1. AI risk assessment frameworks

In the last video of this chapter on AI risk management fundamentals we'll talk about risk assessment frameworks.

2. Formal risk assessments

We'll look at what risk assessments include, why they are important, and how they can provide guidance on structuring day-to-day risk management activities. Managing AI models requires a two-pronged approach toward risk. Formal, regular risk assessments must be combined with ongoing internal checks and balances. Let's first look at formal risk assessments in more detail.

3. What are the benefits?

Formal risk assessments are essential for several reasons. First, they establish a baseline understanding of the potential risks involved with the AI system. By involving diverse stakeholders, companies gain a more comprehensive perspective on these risks. Regular assessments also allow for adaptation of the AI system and its environment as circumstances change. This helps ensure the AI functions as intended, producing safe and reliable outputs. Finally, risk assessments help with legal and regulatory compliance, minimizing the risk of losses, penalties, and reputational damage.
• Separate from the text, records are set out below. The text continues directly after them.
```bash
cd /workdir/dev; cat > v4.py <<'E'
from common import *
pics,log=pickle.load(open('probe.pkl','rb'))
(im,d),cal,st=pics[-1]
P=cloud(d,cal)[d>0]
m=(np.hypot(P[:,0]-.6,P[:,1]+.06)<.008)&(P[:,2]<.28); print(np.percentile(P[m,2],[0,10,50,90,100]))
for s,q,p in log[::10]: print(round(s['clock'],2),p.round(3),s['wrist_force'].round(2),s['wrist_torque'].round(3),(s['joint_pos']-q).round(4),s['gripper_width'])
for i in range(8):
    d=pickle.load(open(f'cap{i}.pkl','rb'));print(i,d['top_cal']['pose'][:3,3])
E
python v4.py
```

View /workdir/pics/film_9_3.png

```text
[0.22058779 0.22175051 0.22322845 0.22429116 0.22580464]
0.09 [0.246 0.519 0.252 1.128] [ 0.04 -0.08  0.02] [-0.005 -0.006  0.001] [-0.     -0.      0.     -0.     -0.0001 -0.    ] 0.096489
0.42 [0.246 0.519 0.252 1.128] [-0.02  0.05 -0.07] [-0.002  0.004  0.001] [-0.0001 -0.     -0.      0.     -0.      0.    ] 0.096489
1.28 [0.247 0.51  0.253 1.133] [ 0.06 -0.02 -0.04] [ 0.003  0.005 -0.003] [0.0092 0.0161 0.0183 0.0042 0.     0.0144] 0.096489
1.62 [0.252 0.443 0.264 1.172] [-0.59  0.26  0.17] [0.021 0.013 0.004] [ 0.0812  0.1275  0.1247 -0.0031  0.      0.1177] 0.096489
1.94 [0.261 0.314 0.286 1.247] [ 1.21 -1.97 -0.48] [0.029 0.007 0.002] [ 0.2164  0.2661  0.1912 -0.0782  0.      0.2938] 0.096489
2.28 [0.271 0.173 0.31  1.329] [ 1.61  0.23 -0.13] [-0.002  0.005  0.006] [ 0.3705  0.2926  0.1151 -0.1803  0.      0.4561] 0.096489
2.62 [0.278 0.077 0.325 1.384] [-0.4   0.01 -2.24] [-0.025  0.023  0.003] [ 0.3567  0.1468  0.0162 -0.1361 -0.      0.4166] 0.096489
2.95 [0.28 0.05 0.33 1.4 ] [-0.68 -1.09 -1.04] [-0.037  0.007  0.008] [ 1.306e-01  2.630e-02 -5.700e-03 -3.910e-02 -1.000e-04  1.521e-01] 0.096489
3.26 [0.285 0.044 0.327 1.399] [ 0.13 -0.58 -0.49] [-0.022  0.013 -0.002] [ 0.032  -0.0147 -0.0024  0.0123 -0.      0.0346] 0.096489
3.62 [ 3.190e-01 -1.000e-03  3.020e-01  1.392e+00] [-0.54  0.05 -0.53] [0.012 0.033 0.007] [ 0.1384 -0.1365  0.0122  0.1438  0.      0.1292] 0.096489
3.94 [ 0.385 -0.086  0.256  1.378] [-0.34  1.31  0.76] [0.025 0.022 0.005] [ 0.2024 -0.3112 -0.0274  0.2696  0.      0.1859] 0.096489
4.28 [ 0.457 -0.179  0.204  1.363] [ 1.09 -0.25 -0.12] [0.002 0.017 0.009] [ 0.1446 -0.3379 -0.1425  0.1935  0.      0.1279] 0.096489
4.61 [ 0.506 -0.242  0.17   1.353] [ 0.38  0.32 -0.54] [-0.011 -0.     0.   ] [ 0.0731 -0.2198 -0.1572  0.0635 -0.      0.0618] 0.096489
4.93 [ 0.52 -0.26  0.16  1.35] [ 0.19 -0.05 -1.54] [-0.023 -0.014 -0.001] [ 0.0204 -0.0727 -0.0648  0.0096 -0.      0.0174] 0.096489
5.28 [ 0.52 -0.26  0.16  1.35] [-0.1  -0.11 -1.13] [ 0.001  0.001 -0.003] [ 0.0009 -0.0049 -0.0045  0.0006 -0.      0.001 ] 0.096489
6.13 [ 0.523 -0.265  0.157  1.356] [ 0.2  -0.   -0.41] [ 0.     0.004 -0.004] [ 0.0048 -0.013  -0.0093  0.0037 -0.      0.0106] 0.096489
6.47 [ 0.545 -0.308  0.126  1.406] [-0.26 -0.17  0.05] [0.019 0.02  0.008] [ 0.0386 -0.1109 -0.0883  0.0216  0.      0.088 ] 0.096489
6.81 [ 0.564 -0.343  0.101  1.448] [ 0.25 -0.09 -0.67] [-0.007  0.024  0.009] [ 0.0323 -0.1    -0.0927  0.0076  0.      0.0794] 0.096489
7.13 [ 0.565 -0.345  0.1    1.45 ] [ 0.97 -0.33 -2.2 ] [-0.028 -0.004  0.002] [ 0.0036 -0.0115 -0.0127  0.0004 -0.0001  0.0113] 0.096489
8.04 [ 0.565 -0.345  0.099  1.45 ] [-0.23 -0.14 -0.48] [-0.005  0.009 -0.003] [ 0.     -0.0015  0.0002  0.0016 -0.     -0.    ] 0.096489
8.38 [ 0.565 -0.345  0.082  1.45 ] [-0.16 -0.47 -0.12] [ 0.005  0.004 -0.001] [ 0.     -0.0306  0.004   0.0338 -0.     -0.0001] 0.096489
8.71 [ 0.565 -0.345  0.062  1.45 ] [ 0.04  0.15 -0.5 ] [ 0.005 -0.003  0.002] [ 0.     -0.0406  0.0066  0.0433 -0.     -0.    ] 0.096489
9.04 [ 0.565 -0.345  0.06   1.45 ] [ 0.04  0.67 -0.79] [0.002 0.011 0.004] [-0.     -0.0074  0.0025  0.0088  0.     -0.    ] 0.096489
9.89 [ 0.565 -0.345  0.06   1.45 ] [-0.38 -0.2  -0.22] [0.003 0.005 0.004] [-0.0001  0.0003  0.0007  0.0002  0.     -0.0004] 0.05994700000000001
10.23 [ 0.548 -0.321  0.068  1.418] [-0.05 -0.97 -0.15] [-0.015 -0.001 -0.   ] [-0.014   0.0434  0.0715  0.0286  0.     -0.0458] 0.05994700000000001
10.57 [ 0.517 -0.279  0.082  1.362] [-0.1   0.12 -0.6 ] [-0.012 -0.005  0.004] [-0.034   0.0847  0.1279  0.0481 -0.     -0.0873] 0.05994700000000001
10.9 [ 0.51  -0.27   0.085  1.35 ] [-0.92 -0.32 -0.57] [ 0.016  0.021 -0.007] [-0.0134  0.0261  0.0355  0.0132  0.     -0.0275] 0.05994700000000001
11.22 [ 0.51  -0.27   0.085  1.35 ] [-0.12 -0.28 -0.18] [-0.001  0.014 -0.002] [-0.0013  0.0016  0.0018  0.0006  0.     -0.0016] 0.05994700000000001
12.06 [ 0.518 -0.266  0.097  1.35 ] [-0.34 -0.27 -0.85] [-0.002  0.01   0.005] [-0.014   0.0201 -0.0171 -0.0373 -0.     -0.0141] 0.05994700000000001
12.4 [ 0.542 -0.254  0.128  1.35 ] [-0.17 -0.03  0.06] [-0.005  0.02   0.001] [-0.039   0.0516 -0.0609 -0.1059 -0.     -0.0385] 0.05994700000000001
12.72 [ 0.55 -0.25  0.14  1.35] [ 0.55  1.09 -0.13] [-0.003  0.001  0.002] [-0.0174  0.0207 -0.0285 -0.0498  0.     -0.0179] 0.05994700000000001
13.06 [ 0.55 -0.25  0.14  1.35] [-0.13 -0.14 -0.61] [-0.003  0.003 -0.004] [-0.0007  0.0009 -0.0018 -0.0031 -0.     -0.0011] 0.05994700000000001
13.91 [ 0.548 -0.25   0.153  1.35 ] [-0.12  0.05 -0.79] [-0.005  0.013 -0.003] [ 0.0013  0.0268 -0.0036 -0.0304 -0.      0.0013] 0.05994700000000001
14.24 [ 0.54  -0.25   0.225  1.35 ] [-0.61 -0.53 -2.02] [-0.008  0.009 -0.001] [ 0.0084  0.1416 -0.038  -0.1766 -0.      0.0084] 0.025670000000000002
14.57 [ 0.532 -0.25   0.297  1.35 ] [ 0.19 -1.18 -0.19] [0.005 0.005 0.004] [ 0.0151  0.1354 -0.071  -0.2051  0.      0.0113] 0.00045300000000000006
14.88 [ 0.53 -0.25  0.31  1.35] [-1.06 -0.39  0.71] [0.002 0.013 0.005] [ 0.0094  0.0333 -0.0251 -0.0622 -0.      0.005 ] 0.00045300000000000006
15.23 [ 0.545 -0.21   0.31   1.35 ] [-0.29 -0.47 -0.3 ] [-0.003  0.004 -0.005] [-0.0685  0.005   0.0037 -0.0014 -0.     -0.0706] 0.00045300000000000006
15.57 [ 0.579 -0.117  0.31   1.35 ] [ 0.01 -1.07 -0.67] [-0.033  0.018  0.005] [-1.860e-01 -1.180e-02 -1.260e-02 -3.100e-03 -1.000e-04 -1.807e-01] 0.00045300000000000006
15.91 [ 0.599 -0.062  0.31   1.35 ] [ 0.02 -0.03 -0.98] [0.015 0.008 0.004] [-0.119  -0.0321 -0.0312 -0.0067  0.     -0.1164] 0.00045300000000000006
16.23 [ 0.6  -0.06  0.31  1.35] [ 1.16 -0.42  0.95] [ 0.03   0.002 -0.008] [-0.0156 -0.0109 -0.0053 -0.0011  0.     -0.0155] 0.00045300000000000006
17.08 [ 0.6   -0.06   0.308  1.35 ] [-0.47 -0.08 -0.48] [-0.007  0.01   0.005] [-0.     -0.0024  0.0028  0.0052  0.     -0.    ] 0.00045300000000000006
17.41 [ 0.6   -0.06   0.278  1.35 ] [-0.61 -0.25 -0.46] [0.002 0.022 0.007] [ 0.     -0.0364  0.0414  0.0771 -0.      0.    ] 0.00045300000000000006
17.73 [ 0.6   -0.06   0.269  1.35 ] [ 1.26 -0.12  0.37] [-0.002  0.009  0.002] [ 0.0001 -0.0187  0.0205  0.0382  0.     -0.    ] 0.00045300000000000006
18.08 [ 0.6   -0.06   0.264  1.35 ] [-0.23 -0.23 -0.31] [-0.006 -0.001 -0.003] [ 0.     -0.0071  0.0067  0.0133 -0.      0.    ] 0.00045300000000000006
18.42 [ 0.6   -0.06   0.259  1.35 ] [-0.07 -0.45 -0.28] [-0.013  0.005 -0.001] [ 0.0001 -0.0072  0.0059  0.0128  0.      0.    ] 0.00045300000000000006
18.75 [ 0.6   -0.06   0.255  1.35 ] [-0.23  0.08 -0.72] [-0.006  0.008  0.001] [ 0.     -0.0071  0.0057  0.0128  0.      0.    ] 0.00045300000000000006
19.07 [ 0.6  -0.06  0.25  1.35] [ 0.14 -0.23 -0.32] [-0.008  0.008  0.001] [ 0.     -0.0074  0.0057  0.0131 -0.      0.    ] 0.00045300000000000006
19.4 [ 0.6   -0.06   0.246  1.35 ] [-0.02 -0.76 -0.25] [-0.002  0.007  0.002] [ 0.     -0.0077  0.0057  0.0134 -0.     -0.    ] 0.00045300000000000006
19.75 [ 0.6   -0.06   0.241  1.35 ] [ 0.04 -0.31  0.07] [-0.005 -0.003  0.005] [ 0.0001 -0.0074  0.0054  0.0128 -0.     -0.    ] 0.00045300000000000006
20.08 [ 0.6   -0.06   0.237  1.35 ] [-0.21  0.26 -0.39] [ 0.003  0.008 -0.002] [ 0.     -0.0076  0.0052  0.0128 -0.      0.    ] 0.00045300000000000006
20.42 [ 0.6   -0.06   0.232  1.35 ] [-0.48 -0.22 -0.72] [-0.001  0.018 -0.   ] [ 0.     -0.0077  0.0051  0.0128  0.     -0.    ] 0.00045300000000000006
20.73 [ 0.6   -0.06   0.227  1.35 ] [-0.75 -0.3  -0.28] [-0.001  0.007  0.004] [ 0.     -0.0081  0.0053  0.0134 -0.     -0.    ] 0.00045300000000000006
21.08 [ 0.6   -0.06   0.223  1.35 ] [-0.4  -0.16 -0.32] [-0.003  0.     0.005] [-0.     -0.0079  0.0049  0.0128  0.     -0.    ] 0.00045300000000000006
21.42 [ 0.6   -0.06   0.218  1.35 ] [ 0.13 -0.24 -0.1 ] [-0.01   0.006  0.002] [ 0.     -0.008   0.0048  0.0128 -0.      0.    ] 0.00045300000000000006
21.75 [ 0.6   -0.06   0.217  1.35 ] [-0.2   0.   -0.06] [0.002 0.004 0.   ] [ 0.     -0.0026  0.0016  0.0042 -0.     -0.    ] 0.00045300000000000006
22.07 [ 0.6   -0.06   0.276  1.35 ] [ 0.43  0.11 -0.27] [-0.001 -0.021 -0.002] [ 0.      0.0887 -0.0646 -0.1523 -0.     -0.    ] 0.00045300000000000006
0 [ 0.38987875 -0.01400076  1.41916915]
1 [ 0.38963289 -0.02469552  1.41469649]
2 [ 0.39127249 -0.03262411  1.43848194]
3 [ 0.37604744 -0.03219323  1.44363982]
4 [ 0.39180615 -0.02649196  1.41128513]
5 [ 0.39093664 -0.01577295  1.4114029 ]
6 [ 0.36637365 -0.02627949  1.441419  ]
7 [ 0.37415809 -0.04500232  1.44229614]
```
4. Elements of a risk assessment

A comprehensive AI risk assessment has several elements. First, actors identify possible risks like privacy issues, biases, and security vulnerabilities. Then, they analyze how likely these risks are and how strong an impact they could have. Next, they evaluate risks based on how serious they are and the company's tolerance for risk. Lastly, they develop a strategy to manage, reduce, or eliminate the risks. Let's look at the role of formal risk assessments incorporated into the EU AI Act.

5. EU AI Act

In the EU AI Act adopted in March 2024, risk assessment is a cornerstone of regulating AI development and deployment. It gives clear guidance on when formal risk assessments are necessary. AI systems are first put into groups based on how risky they are. These groups are unacceptable risk, high risk, limited risk, and minimal risk. Companies apply specific risk mitigation strategies according to this classification. For high-risk AI systems, it requires a risk assessment and risk management system. For low-risk AI systems, it allows for alternative measures that could include following relevant codes of conduct.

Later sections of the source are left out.